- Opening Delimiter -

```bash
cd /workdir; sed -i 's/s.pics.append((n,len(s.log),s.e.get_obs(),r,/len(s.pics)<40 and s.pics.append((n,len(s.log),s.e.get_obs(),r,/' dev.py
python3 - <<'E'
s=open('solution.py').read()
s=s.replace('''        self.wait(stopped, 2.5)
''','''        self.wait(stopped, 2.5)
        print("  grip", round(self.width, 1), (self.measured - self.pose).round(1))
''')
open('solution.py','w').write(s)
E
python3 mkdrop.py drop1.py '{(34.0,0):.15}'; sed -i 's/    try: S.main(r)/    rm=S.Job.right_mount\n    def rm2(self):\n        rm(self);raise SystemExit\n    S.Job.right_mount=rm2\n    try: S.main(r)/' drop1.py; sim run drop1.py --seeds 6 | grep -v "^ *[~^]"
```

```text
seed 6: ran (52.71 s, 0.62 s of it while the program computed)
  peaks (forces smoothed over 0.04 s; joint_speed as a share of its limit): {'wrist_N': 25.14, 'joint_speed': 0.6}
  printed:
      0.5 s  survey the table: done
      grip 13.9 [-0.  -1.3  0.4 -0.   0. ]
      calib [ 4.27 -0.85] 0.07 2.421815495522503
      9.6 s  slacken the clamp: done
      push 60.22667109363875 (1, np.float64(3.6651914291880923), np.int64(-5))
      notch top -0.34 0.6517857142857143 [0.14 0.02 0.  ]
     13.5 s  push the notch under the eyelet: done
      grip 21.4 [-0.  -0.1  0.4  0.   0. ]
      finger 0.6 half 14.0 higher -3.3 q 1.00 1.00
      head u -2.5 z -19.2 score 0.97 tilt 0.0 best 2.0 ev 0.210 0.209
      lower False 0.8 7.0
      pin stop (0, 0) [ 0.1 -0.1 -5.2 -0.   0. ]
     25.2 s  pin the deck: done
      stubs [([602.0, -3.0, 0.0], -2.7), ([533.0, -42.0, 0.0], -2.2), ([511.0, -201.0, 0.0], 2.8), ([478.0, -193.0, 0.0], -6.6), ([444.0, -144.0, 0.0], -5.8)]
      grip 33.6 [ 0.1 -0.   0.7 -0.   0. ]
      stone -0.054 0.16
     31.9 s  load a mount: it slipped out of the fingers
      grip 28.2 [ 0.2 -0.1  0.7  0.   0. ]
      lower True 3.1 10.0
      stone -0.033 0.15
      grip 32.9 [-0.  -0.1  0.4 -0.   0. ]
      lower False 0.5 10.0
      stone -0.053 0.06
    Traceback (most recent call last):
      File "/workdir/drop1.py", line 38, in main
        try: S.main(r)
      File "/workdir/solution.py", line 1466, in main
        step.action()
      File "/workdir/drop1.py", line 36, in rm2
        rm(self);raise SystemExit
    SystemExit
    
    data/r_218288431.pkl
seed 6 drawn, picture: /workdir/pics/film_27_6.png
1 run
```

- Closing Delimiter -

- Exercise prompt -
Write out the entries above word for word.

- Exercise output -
```bash
cd /workdir; sed -i 's/s.pics.append((n,len(s.log),s.e.get_obs(),r,/len(s.pics)<40 and s.pics.append((n,len(s.log),s.e.get_obs(),r,/' dev.py
python3 - <<'E'
s=open('solution.py').read()
s=s.replace('''        self.wait(stopped, 2.5)
''','''        self.wait(stopped, 2.5)
        print("  grip", round(self.width, 1), (self.measured - self.pose).round(1))
''')
open('solution.py','w').write(s)
E
python3 mkdrop.py drop1.py '{(34.0,0):.15}'; sed -i 's/    try: S.main(r)/    rm=S.Job.right_mount\n    def rm2(self):\n        rm(self);raise SystemExit\n    S.Job.right_mount=rm2\n    try: S.main(r)/' drop1.py; sim run drop1.py --seeds 6 | grep -v "^ *[~^]"
```

```text
seed 6: ran (52.71 s, 0.62 s of it while the program computed)
  peaks (forces smoothed over 0.04 s; joint_speed as a share of its limit): {'wrist_N': 25.14, 'joint_speed': 0.6}
  printed:
      0.5 s  survey the table: done
      grip 13.9 [-0.  -1.3  0.4 -0.   0. ]
      calib [ 4.27 -0.85] 0.07 2.421815495522503
      9.6 s  slacken the clamp: done
      push 60.22667109363875 (1, np.float64(3.6651914291880923), np.int64(-5))
      notch top -0.34 0.6517857142857143 [0.14 0.02 0.  ]
     13.5 s  push the notch under the eyelet: done
      grip 21.4 [-0.  -0.1  0.4  0.   0. ]
      finger 0.6 half 14.0 higher -3.3 q 1.00 1.00
      head u -2.5 z -19.2 score 0.97 tilt 0.0 best 2.0 ev 0.210 0.209
      lower False 0.8 7.0
      pin stop (0, 0) [ 0.1 -0.1 -5.2 -0.   0. ]
     25.2 s  pin the deck: done
      stubs [([602.0, -3.0, 0.0], -2.7), ([533.0, -42.0, 0.0], -2.2), ([511.0, -201.0, 0.0], 2.8), ([478.0, -193.0, 0.0], -6.6), ([444.0, -144.0, 0.0], -5.8)]
      grip 33.6 [ 0.1 -0.   0.7 -0.   0. ]
      stone -0.054 0.16
     31.9 s  load a mount: it slipped out of the fingers
      grip 28.2 [ 0.2 -0.1  0.7  0.   0. ]
      lower True 3.1 10.0
      stone -0.033 0.15
      grip 32.9 [-0.  -0.1  0.4 -0.   0. ]
      lower False 0.5 10.0
      stone -0.053 0.06
    Traceback (most recent call last):
      File "/workdir/drop1.py", line 38, in main
        try: S.main(r)
      File "/workdir/solution.py", line 1466, in main
        step.action()
      File "/workdir/drop1.py", line 36, in rm2
        rm(self);raise SystemExit
    SystemExit
    
    data/r_218288431.pkl
seed 6 drawn, picture: /workdir/pics/film_27_6.png
1 run
```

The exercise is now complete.